Hoe zet je iconen in als aanjager van stedelijk transformatie?
- Zorg voor verankering op de plek en verbinding met de omgeving.
- Denk voor welke doelgroepen het icoon is bedoeld: wie moet het bedienen?
- Bied ruimte voor co-creatie, zelfbouw en gedeelde verhaalvorming.
- Wees je bewust van de context van het gebied, heb oog voor het verleden, ontmoet mensen en luister naar hun verhalen.

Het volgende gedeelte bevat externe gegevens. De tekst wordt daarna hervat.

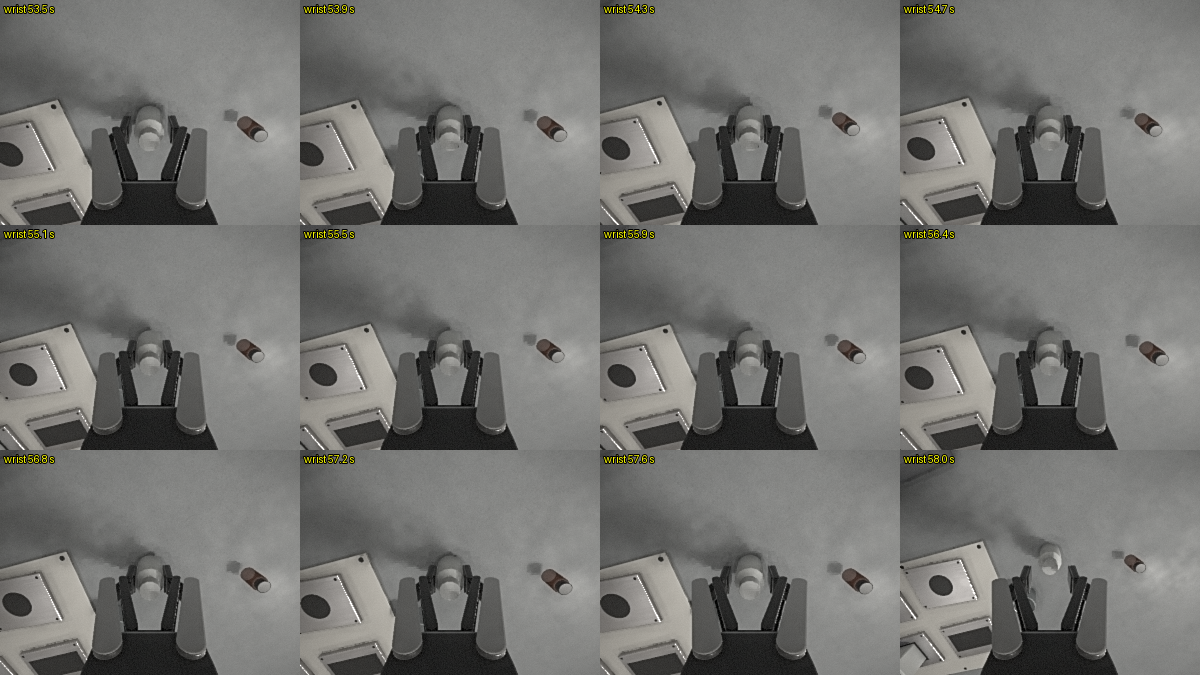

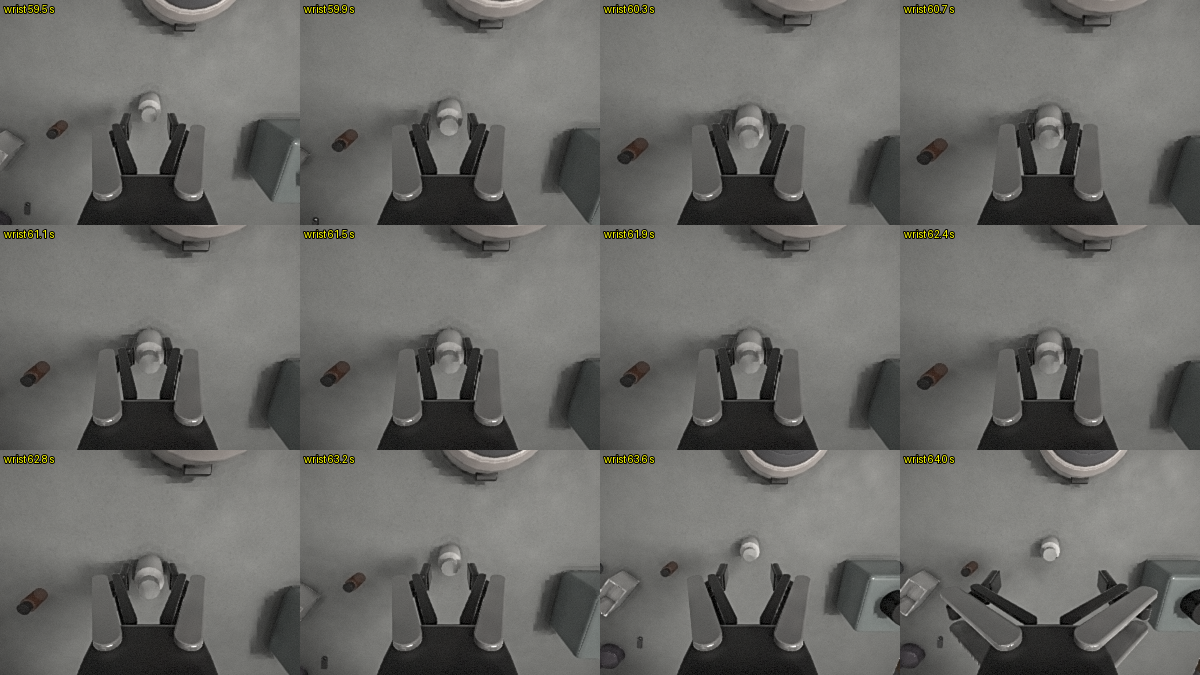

In transformatiegebieden kunnen nieuwe iconen een goede aanjager zijn. Denk aan de Erasmusbrug voor de Kop van Zuid of het Eye Filmuseum in Overhoeks. Minstens zo belangrijk zijn de bestaande bouwwerken die een iconische betekenis en aanjagende werking hebben, vertelt Wouter Jan Verheul tijdens het derde Jaarcongres Stedelijke Transformatie in Amersfoort. “Denk in deze gebieden bijvoorbeeld aan het gebouw van de Holland Amerika-Lijn (Hotel New York) of aan de Shell Toren (A’DAM Toren).”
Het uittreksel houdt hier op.